For the past few decades, four companies have controlled the meatpacking industry, and that’s making life harder than ever for the American cattle rancher.

In a recent virtual meeting with farmers and ranchers, President Joe Biden pushed for increased competition in the cattle and beef industry. In addition to the lack of competition, a labor shortage and barriers to creating smaller processing plants are having negative impacts on the industry, Beymer said.

The cattle industry is the single largest segment of American agriculture, with about a third of all farms in America raising beef cattle, according to an Open Markets Institute report. As of 2018, just four firms have control of 85% of this massive industry.

“The larger you are, the more cattle you control,” Victoria County extension agent Matt Bochat said. “Do they have an effect on the market? You bet they do.”

In the 1980s, the four firms that control the majority of the market shares began to consolidate their hold on the industry, according to the Open Markets Institute report. Since 1980, an average of 17,000 cattle ranchers have gone out of business every year. Now, ranchers struggle to find buyers in their market area, and these buyers are increasingly not competing against one another so the prices ranchers receive are increasingly low compared to the record profit margins the buyers are making.

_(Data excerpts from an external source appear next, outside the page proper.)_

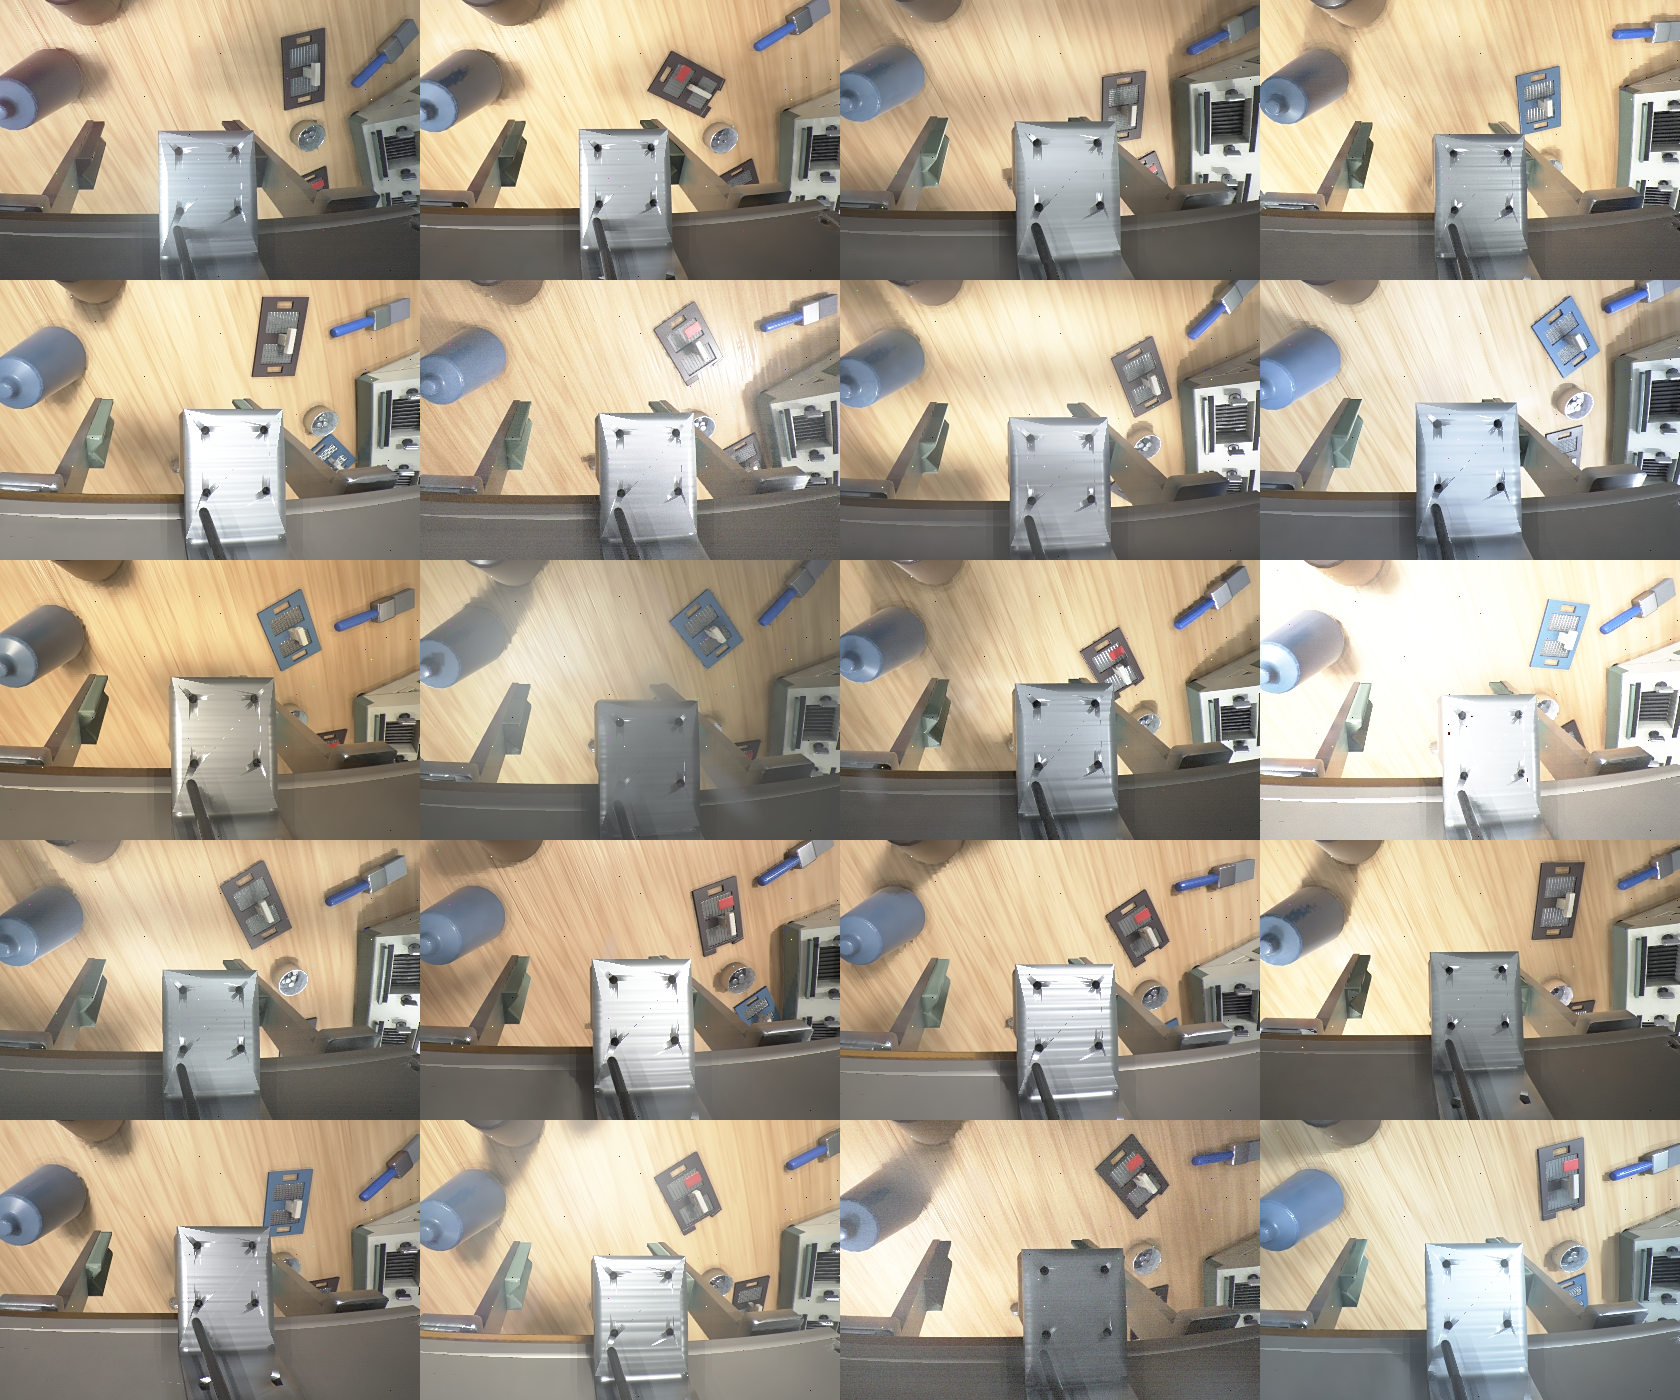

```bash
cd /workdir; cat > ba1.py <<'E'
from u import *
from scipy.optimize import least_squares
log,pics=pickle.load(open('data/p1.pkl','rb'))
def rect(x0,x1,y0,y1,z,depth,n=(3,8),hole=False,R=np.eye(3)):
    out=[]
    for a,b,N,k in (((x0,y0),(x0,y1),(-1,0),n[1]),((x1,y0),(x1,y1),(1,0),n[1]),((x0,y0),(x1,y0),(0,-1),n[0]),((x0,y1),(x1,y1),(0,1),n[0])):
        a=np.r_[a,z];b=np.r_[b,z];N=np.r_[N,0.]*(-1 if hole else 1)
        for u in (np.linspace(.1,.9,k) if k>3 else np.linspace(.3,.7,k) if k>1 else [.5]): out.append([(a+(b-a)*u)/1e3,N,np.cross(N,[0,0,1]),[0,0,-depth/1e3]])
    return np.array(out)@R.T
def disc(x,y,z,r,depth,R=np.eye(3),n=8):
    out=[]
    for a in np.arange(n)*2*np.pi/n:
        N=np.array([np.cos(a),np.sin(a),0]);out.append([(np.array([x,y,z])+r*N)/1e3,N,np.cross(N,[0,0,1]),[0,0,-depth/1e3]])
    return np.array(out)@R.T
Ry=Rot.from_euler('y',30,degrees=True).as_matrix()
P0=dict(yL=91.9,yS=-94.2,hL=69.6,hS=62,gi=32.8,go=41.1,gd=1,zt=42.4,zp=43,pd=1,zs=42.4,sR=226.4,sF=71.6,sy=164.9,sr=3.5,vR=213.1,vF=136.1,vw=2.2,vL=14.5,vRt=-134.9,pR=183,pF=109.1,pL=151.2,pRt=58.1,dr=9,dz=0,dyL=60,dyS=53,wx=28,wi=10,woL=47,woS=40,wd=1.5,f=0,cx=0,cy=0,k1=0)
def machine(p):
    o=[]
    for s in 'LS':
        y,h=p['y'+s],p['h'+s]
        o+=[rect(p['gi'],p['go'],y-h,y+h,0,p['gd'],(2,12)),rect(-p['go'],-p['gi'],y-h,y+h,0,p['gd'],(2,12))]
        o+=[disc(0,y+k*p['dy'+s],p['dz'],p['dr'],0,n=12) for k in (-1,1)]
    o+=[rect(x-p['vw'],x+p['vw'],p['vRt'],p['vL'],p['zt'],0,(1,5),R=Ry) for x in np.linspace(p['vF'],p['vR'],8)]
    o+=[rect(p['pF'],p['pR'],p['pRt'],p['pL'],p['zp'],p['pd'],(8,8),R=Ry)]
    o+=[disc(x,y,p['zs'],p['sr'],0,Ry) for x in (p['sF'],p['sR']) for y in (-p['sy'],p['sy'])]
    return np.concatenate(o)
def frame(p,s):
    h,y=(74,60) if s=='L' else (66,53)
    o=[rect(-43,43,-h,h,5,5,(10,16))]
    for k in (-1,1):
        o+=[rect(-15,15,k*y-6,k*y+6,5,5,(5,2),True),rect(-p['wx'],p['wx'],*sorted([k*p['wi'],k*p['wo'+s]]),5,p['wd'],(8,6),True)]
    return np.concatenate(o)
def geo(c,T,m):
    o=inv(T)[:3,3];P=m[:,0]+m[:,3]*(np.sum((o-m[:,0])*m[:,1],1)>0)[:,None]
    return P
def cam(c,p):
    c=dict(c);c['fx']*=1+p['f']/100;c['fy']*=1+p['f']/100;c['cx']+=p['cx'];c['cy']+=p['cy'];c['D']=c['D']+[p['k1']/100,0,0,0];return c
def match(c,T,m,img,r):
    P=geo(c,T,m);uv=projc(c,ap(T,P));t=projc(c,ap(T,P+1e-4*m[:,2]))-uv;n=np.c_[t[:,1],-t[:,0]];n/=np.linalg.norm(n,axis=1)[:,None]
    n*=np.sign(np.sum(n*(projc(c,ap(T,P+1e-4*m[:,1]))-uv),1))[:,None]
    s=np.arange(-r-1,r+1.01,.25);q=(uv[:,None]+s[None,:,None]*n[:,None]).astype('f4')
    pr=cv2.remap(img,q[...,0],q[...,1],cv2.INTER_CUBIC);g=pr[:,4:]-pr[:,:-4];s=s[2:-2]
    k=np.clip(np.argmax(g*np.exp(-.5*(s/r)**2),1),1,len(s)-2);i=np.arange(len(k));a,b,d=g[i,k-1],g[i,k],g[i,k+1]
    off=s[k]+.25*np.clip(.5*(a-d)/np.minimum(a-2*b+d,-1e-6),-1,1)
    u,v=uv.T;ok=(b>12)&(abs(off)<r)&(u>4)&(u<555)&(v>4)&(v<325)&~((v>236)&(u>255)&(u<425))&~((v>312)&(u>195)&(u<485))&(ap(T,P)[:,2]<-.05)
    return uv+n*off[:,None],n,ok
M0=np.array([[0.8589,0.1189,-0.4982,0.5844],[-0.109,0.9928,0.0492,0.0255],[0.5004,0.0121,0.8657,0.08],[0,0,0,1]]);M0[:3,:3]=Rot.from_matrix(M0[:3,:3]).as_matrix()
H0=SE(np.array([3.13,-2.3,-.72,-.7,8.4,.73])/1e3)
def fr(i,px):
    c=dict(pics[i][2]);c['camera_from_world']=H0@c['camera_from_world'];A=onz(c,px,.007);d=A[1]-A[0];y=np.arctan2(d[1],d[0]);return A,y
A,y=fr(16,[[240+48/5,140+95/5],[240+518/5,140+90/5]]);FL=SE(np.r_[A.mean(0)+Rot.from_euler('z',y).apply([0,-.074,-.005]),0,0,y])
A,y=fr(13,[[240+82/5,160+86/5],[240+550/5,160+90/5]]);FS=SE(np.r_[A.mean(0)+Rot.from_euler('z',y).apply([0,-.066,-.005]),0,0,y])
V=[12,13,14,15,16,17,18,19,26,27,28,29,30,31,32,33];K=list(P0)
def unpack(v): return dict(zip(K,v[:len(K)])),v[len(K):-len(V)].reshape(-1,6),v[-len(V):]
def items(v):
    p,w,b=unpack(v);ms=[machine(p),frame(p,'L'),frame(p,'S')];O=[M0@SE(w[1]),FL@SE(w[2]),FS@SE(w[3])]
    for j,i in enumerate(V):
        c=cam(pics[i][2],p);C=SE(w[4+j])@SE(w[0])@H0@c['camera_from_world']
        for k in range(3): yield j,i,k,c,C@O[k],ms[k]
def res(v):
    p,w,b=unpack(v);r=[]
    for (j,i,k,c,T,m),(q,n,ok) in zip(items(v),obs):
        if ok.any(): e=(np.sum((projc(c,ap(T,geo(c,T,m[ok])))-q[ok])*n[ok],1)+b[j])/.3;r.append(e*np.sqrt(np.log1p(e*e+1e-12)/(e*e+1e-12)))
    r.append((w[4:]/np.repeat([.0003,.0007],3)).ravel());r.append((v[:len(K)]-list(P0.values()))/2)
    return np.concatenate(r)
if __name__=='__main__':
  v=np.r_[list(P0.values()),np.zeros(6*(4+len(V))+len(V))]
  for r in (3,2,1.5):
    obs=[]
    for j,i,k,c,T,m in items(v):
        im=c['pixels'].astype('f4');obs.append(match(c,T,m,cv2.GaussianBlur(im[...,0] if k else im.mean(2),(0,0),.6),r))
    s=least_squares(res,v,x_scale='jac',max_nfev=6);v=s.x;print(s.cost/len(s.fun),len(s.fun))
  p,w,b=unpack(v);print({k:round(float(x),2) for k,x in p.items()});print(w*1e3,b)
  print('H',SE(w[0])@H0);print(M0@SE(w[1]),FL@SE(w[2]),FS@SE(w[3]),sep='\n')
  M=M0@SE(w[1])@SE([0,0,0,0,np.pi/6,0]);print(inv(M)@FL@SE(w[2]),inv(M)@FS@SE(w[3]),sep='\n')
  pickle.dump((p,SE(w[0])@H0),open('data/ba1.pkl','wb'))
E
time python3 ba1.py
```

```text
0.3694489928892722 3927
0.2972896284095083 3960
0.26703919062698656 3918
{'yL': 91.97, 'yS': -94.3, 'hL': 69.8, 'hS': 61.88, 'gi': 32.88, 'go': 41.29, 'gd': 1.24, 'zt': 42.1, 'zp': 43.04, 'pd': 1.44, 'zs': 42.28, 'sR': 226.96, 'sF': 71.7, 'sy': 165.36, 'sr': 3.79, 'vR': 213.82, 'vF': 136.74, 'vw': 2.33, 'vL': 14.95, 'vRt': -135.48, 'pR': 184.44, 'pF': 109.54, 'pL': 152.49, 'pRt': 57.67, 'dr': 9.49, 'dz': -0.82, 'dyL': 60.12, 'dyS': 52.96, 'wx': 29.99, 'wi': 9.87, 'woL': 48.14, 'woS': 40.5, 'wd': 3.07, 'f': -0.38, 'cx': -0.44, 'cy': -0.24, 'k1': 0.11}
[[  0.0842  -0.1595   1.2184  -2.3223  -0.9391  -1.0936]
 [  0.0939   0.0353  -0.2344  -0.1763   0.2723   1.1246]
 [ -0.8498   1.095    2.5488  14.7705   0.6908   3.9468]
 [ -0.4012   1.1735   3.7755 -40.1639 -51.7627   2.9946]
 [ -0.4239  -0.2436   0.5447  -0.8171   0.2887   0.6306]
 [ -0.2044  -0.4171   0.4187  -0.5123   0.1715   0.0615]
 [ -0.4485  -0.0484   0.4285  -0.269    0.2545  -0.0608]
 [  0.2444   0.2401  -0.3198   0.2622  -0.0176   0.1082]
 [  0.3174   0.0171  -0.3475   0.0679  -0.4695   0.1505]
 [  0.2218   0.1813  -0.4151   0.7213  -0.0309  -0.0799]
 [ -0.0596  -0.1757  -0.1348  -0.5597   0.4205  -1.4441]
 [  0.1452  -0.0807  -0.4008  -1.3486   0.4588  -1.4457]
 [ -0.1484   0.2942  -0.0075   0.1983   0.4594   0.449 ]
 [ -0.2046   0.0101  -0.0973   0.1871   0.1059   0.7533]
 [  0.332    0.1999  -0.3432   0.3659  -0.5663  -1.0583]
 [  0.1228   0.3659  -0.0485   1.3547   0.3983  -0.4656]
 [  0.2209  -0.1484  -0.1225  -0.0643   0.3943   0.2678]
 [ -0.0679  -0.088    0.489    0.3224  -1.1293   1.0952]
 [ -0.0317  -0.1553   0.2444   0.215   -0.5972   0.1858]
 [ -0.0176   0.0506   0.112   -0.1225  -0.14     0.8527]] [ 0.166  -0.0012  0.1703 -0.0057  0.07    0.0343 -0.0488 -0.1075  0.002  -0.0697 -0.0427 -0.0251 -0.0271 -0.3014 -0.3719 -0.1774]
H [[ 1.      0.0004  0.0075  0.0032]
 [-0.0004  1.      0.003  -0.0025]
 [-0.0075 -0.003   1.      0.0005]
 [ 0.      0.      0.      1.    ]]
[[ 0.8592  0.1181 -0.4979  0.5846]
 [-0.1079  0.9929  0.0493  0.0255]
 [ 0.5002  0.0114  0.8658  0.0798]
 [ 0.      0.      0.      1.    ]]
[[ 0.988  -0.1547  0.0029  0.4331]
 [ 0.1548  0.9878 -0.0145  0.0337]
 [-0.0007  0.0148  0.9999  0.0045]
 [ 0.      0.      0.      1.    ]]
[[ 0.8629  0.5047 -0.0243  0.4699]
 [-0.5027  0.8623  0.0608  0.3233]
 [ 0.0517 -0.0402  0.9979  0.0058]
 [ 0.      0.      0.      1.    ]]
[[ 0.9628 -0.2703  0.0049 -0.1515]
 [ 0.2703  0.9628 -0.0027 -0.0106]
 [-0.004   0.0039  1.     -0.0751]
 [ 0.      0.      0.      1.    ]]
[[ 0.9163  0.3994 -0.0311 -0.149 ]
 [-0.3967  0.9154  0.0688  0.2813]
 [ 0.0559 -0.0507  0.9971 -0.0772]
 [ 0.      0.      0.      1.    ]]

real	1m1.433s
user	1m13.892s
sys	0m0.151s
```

The lack of competition has only harmed cattle producers, Biden said.

“Put another way, our farmers and ranchers have to pay whatever these four big companies say they have to pay, by and large,” he said.

While overall cattle prices may be high, Bochat said, input costs for things like food, medicine and fertilizer to maintain grasslands have risen exponentially over the past two years. The result is that those input costs are cutting into profits so much that ranchers are not reaping the benefits of the higher cattle prices.

“Beef in the store is outrageously priced,” Bochat said. “Is the cattleman getting that amount? No.”

Biden’s action plan aims to create fairer markets and more opportunities for family farmers and ranchers.

As part of the plan, the Biden administration will invest $1 billion to both create new and expand existing meat processing capabilities, Biden said.

Investments of $275 million will go toward creating more affordable loans and financing options for new processing facilities, said Tom Vilsack, U.S. Secretary of Agriculture.

Creating new processing plants to increase competition is difficult because most traditional financiers look at packing houses with concern, Beymer said.

“It’s difficult to turn a profit in the first few years as a meat packer,” he said. “So the rates will be high, or (financiers) will pass.”

Brunson agreed there aren’t enough meat processors.

“It’s hard to get (the meat) processed in the fact that you have to plan a head,” about a year ahead, she said, adding that they take their cattle to different facilities depending on the specific uses for the meat. They sell meat with a USDA stamp at their farm store or in grocery stores, and that’s processed at a facility in Mineola. On Monday they were taking a Beefalo to the Rail 19 custom meat processing facility near Emory and Sulpur Springs for two people who purchased directly from the farm.

“I think the big problem is we’re just trying to let people know how import it is to buy locally. If they just tried local meat they would know the difference,” Brunson said.

Lack of labor is another factor impacting the industry, Beymer said.

“It doesn’t matter if you’re a big four or mom and pop, labor is a big issue,” he said. “Starting wages are pretty high, but it’s physical, and not a lot of people want to take it. It’s a high turnover industry.”

To combat this turnover, the Biden administration is allocating $100 million f the $1 billion to support and create a pipeline of skilled, experienced workers, Vilsack said. This move will help expand the workforce in rural America.

These actions will help repair the “distorted” market, Biden said.

“I’ve said it before and I’ll say it again: Capitalism without competition isn’t capitalism. It’s exploitation,” he said.